Tout ça pour vous dire que je ne suis pas de ceux qui croient naïvement, avec une condescendance qui pourrait même être teintée d’un petit soupçon de racisme, que les asiatiques ne sont que des copieurs et que les européens de l’est se complaisent dans la sous-traitance. La vérité est qu’ils ont souvent plus d’ambition que tous les autres, que leurs systèmes de formations évoluent et s’ouvrent très vite à l’international. Les acteurs de référence du logiciel d’analyse graphique, dans les salles de marché, sont aujourd’hui russes, ukrainiens et chinois.
Je crois aussi et j’ai beaucoup écrit là-dessus, que toutes les industries passent par une phase d’industrialisation, laquelle bien entendu, a pour vocation de maintenir les marges, de faire monter la qualité… en même temps que les prix baissent. L’industrie IT a aujourd’hui plus de 50 ans, il est normal et inévitable qu’elle en passe par là et que les développements logiciels arrivent massivement à Bengalore, Bucarest, Hanoi ou Manille.
Ces pays sont-ils sans faiblesse ? Souvent plus libéraux en qui concerne le cadre du travail et la fiscalité, disposant de populations effectivement plus ambitieuses, ils souffrent aussi de nombreux péchés de jeunesse. La productivité est souvent un concept à construire, les soft skills sont très souvent déficientes (gestion d’équipe, connaissances métier, business attitude…). Par ailleurs, les efforts de productivité sont souvent battus en brèche par les attentes salariales que peuvent avoir des pays dont la croissance est comprise entre 5 et 10% l’an. Ces difficultés représentent un fantastique réservoir de jobs et de valeur pour ceux qui voudront bien s’en occuper.
Les acteurs de la formation y trouveront en effet un fantastique appel d’air, mais aussi les spécialistes de la conduite de projet, de l’interface commerciale, ou même de gestion de l’activité. Je crois même que ces nouveaux pays de la scène R&D devront aller tellement vite qu’ils seront particulièrement ouverts à ceux qui voudront bien leur proposer les bonnes prestas… et même les bon produits logiciels.
Pour ma part, mon choix est fait.
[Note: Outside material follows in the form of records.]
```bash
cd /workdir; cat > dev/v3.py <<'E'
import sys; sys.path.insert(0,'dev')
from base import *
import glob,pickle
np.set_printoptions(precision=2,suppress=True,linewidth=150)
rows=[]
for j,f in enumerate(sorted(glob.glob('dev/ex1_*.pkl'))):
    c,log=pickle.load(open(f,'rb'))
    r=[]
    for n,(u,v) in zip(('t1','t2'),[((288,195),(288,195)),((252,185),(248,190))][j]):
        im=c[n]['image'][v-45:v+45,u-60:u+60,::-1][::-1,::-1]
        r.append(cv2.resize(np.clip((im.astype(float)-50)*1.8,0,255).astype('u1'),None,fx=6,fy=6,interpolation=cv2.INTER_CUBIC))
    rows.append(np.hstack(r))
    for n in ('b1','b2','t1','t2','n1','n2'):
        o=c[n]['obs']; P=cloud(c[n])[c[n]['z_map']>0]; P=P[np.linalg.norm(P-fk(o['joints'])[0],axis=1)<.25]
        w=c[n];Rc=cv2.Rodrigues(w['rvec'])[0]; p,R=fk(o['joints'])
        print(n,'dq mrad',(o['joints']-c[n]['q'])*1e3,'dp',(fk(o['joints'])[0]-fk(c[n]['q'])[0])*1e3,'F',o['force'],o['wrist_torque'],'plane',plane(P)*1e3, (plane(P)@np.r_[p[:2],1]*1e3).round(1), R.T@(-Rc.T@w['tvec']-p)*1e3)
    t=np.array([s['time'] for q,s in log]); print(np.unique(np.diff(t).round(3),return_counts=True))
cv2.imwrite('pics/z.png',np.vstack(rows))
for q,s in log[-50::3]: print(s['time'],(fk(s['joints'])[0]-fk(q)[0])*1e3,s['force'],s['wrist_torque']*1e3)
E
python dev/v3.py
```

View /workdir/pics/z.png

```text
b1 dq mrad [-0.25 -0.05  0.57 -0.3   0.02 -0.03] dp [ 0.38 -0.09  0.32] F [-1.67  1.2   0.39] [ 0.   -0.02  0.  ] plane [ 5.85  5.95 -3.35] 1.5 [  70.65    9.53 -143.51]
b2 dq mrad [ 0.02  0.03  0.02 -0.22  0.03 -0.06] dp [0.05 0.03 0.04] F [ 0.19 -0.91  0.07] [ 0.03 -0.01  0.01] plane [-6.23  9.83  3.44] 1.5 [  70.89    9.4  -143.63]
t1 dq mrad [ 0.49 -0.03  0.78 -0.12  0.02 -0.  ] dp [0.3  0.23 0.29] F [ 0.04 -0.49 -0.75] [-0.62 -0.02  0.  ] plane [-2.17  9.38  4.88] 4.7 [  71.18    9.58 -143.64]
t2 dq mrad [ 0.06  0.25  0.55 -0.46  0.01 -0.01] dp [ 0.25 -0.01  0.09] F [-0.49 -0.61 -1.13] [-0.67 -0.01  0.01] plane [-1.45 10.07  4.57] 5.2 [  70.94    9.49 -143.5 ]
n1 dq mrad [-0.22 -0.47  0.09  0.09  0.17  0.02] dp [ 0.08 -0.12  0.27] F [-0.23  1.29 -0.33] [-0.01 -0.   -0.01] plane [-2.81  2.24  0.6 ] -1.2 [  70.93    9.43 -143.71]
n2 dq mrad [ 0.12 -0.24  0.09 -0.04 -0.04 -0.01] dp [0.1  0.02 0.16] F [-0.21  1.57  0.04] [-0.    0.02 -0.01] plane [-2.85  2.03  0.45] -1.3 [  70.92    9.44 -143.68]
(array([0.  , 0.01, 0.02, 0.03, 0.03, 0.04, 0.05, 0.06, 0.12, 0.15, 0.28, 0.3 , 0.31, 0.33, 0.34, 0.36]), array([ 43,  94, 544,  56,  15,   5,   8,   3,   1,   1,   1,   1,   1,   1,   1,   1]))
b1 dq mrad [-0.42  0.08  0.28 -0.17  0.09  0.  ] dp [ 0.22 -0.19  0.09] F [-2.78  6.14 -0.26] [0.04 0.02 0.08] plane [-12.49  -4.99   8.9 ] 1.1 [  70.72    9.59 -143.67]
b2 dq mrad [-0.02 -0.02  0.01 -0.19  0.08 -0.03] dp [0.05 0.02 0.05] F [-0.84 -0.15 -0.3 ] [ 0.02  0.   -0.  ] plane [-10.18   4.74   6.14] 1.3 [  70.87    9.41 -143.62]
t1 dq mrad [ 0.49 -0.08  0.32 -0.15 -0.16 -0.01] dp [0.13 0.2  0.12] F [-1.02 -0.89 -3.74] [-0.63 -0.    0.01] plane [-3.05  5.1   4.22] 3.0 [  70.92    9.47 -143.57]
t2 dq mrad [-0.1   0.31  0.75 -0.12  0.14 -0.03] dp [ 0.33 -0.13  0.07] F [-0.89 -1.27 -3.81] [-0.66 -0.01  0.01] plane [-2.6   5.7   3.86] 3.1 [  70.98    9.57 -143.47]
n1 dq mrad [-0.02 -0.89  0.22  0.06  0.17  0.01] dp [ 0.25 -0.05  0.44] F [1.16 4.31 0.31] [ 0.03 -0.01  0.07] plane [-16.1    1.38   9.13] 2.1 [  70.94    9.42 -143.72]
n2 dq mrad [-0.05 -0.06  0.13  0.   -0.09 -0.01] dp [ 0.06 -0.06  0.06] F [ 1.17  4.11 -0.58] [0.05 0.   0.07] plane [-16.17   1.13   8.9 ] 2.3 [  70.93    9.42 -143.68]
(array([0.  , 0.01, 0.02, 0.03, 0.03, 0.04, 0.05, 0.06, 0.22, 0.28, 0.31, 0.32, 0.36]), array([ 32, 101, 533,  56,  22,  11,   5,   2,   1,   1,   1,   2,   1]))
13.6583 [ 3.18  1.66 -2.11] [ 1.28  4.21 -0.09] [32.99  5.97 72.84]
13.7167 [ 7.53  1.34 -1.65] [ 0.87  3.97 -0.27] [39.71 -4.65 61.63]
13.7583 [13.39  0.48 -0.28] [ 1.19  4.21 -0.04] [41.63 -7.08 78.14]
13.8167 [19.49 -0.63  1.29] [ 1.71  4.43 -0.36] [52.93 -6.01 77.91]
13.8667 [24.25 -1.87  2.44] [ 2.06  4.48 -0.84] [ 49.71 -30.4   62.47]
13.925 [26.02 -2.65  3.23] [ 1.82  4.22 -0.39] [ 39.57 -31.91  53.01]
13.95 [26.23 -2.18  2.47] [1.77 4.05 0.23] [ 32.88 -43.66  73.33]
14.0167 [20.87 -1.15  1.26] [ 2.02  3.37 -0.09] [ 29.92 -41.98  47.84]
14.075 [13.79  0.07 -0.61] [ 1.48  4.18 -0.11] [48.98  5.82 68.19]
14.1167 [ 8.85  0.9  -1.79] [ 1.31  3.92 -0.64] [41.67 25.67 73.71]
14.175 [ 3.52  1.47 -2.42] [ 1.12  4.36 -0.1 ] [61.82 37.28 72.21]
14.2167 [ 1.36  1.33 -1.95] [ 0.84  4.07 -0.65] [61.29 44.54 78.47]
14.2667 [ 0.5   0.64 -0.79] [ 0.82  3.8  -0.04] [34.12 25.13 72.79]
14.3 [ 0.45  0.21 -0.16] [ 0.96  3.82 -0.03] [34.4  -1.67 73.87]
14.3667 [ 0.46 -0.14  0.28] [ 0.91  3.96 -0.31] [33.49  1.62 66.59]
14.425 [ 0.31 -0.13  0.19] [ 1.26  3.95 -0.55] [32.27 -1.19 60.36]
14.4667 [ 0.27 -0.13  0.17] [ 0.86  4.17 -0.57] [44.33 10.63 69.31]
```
Notre effectif ouest européen progresse désormais et nous avons effectivement plusieurs concepts logiciels à l’étude pour « mieux exploiter » et mettre en scène une mondialisation obligatoirement collaborative.
Mais les pouvoirs publics sont-ils capables d’entendre un tel discours ? N’y a-t-il pas là de beaux sujets pour nos élèves de Sciences PO ? Pourquoi ne pas mettre en œuvre les formations ad hoc, pourquoi ne pas parler différemment du développement des pays émergents et de concevoir des IT et BPO parcs qui démarrent en nearshore à Orléans et contrôlent des centres de production offshore à Rabat, à Timisoara, à Sofia et à Mumbai ? Les clients seraient dans ce cas aussi bien à Londres, qu’à New York ou à Paris mais les rôles de pilotes et les dividendes économiques reviendraient ainsi à des entreprises françaises.
Est-ce si stupide pour un ex-état colonial, qui sut dans le passé orchestrer une grande part du commerce mondial lorsqu’il s’agissait de matières premières et non de services ? Est-ce si stupide pour un ex-état, champion de l’aide au développement, de participer à l’orchestration de la mondialisation des services, avec des holdings ad hoc et des services commerciaux partout dans le monde ? Ce travail est déjà en marche dans des sociétés comme Accenture, Cap Gemnini ou Infosys. Mais nous pourrions aller résolument plus loin si nous lancions les formations adaptées, intégrant un travail de terrain des missions économiques et du corps diplomatique de la France à l’étranger, pour que ces projets arrivent plus nombreux dans les mains d’entreprises françaises. Qui sait même si que la construction de ces grands centres de services mondiaux ne serait pas intéressante pour des acteurs tels que Bouygues et autres Vinci. Mais il faudrait alors renoncer aux discours démagos, indispensable préambule pour pouvoir être compris tant par les clients que par les pays fournisseurs.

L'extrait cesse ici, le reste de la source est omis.